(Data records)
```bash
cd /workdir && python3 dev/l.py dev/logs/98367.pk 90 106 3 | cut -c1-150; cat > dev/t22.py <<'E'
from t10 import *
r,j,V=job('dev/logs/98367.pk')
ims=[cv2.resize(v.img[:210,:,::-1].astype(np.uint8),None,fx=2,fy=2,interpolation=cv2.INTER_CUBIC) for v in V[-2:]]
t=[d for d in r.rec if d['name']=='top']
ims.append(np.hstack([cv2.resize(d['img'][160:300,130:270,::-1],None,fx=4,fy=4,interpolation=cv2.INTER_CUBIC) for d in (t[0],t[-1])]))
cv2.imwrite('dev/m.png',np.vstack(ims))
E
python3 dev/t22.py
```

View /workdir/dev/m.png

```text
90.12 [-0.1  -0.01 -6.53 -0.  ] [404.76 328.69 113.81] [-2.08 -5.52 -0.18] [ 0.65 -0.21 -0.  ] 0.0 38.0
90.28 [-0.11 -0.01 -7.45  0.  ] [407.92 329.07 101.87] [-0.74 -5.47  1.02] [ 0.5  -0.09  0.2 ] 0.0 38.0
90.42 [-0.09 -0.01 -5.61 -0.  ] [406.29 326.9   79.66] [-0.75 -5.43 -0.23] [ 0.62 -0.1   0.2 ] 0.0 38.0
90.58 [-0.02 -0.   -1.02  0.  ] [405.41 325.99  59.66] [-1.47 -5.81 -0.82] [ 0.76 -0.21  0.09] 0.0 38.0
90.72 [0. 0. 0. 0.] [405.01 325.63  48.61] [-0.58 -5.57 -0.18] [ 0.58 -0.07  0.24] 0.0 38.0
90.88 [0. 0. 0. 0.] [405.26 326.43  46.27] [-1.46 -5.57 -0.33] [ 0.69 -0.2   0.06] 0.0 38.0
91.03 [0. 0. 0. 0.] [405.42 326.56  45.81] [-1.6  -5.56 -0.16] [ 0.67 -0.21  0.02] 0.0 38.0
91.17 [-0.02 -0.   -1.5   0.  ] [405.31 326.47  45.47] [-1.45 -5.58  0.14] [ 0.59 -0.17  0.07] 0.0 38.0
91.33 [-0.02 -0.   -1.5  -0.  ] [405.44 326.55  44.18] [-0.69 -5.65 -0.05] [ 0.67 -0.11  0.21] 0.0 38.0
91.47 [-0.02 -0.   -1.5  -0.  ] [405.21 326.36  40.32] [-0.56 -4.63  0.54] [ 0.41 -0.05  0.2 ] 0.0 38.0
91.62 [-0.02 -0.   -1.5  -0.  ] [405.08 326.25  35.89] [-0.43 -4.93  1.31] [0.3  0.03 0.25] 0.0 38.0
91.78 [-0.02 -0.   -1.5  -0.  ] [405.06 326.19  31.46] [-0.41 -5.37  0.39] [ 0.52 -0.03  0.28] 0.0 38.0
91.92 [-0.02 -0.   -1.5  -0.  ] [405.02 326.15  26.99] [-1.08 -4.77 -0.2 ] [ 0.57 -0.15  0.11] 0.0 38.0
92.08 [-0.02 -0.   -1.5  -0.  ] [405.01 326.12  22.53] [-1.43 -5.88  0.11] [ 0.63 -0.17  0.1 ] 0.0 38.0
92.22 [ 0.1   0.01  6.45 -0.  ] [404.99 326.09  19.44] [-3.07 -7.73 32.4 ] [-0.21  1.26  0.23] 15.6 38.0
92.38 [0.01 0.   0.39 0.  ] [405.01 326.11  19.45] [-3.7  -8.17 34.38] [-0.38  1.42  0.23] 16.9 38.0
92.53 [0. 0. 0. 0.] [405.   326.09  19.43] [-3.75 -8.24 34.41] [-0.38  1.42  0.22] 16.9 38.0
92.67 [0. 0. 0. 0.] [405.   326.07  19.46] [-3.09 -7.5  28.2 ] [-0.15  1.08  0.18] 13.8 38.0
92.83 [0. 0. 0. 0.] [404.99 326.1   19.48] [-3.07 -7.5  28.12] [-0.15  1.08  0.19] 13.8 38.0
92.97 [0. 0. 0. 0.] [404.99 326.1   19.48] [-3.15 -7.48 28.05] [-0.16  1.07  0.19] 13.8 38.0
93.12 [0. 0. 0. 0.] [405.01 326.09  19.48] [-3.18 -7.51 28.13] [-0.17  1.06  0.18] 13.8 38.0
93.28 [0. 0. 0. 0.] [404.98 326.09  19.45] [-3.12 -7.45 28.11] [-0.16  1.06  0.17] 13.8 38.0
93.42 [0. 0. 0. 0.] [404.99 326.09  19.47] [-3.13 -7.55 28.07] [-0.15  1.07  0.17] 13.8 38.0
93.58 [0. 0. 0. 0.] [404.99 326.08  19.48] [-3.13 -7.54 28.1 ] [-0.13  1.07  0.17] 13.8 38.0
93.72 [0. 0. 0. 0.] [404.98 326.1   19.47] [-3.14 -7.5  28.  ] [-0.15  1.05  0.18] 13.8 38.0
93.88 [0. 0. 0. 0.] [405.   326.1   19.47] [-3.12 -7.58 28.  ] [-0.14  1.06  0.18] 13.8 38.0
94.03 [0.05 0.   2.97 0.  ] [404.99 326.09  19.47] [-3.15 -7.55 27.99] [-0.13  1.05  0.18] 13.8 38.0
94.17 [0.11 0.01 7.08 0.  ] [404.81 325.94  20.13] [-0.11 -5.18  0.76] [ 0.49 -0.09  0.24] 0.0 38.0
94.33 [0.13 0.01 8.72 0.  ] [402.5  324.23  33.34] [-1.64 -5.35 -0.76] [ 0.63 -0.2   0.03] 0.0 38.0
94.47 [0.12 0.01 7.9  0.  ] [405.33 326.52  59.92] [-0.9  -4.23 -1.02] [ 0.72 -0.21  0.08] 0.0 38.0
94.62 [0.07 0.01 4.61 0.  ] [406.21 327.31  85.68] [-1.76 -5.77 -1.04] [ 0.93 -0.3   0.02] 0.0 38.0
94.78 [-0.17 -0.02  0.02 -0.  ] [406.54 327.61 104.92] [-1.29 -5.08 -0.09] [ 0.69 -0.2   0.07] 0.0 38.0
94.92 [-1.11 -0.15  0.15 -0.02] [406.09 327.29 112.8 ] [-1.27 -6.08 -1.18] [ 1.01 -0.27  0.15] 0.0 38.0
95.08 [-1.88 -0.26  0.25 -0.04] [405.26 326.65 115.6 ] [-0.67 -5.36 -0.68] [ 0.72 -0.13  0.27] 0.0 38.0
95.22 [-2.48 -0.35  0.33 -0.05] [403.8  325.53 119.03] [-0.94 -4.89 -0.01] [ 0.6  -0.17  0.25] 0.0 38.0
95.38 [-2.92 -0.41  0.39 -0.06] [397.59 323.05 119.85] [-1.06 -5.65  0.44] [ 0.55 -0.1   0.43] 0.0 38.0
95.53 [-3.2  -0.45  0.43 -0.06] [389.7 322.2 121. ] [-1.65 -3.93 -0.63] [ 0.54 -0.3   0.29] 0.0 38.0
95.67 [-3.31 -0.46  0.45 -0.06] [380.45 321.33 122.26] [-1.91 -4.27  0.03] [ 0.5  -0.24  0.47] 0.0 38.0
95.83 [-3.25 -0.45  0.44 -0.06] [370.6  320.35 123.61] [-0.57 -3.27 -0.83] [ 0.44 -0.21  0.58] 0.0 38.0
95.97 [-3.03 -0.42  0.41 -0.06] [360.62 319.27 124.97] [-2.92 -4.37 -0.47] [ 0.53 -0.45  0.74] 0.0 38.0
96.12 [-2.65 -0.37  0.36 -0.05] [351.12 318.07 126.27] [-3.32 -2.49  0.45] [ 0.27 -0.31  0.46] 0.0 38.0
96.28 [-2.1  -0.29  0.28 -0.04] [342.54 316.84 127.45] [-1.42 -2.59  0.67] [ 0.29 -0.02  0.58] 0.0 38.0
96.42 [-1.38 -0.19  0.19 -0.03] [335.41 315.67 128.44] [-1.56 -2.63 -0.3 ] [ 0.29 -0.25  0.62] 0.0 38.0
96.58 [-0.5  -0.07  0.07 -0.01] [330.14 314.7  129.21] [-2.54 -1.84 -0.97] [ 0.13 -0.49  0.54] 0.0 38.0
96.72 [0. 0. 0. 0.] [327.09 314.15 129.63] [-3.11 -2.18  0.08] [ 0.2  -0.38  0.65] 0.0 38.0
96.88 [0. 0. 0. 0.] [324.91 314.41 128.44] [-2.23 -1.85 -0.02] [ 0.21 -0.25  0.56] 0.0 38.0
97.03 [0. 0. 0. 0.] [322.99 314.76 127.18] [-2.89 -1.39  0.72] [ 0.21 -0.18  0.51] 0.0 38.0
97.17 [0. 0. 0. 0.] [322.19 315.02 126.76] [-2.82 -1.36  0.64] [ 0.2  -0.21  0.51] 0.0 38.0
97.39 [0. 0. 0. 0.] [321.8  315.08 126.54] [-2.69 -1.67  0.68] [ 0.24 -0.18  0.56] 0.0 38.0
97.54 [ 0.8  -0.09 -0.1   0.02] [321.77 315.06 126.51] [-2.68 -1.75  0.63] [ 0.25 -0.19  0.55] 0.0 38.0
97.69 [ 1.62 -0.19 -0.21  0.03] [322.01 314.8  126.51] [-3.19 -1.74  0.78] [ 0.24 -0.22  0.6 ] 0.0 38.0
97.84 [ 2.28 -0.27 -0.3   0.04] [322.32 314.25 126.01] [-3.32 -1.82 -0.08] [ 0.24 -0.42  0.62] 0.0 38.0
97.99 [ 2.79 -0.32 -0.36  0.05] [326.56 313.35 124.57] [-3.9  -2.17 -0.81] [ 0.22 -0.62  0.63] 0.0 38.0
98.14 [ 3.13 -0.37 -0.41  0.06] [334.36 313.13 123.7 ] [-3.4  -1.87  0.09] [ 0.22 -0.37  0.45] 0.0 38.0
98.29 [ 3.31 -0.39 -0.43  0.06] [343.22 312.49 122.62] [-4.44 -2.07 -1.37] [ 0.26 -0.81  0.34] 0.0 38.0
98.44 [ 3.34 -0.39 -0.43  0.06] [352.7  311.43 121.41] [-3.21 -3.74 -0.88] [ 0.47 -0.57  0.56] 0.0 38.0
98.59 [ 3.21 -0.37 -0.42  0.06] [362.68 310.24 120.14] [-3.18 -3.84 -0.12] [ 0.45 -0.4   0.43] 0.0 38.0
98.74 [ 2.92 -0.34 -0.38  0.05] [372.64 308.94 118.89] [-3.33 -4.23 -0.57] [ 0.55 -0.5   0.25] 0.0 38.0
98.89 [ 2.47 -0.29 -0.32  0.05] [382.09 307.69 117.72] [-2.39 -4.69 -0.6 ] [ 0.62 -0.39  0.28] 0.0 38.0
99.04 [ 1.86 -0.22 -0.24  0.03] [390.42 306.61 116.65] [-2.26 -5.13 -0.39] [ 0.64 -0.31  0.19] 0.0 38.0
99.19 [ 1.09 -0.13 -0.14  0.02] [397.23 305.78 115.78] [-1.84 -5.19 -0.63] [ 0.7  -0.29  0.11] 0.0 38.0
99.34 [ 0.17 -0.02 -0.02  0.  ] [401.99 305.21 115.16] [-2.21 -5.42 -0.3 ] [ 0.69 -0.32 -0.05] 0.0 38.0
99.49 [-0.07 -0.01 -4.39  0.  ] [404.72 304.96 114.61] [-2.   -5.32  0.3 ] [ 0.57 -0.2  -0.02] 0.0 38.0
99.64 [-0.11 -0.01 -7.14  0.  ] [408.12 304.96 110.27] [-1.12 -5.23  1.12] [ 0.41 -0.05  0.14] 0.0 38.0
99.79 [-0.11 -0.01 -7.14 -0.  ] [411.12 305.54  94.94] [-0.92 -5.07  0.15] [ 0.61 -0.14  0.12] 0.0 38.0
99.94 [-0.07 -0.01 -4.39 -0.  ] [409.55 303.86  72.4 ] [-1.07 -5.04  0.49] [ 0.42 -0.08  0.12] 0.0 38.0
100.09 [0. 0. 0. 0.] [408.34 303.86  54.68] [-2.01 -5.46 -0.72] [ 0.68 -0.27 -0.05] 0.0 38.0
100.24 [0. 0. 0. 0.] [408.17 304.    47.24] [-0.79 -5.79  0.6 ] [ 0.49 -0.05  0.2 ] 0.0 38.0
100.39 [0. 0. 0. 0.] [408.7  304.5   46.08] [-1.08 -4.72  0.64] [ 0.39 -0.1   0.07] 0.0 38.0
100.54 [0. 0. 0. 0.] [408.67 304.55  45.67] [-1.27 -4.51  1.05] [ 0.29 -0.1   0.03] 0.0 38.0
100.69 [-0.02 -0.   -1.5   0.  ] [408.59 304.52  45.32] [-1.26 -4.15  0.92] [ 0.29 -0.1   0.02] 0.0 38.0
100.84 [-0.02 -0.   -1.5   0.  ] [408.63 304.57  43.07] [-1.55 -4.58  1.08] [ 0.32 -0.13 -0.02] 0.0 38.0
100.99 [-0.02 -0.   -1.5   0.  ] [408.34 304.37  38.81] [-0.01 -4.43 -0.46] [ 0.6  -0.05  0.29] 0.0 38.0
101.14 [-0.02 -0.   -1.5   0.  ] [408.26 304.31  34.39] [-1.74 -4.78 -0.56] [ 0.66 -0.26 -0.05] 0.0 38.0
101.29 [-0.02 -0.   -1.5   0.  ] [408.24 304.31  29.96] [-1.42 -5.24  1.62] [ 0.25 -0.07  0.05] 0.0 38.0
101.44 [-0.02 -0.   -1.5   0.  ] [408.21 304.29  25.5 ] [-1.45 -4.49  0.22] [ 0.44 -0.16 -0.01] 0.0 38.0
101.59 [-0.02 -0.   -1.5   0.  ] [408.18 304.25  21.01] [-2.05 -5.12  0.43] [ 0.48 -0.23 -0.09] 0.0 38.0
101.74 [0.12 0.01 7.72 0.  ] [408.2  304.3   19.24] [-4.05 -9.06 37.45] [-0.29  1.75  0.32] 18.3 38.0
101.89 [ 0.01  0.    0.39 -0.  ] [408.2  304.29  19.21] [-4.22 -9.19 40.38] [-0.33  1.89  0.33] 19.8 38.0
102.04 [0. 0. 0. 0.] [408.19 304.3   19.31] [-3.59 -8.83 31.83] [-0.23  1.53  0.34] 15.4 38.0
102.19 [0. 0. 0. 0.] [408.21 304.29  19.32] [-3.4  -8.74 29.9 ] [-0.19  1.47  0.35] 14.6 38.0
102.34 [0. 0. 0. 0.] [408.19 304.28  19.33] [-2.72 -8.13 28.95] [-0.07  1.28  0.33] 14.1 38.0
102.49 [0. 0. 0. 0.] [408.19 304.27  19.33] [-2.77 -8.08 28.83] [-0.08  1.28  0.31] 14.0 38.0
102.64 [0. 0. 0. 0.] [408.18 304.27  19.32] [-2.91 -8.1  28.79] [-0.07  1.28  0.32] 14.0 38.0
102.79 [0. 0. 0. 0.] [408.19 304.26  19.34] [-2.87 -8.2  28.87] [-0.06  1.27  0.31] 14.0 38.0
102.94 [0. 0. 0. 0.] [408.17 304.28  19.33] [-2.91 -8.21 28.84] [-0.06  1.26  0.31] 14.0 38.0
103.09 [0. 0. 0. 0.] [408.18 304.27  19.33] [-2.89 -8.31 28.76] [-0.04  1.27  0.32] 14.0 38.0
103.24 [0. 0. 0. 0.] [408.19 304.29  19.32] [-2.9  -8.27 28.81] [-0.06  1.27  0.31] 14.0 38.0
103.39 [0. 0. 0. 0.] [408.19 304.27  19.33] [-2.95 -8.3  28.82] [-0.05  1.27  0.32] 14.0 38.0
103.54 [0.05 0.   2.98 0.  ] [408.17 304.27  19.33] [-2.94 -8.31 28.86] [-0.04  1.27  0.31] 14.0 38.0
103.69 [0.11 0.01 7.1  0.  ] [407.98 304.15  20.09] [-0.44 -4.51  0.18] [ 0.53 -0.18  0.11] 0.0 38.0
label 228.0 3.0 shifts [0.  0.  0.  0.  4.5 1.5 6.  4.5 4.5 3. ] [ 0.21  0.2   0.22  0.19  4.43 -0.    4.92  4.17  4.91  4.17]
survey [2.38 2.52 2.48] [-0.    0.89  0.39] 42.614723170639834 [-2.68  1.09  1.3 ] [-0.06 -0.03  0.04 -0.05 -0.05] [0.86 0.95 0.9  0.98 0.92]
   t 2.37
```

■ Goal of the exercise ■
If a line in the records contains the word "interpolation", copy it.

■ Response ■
ims=[cv2.resize(v.img[:210,:,::-1].astype(np.uint8),None,fx=2,fy=2,interpolation=cv2.INTER_CUBIC) for v in V[-2:]]
ims.append(np.hstack([cv2.resize(d['img'][160:300,130:270,::-1],None,fx=4,fy=4,interpolation=cv2.INTER_CUBIC) for d in (t[0],t[-1])]))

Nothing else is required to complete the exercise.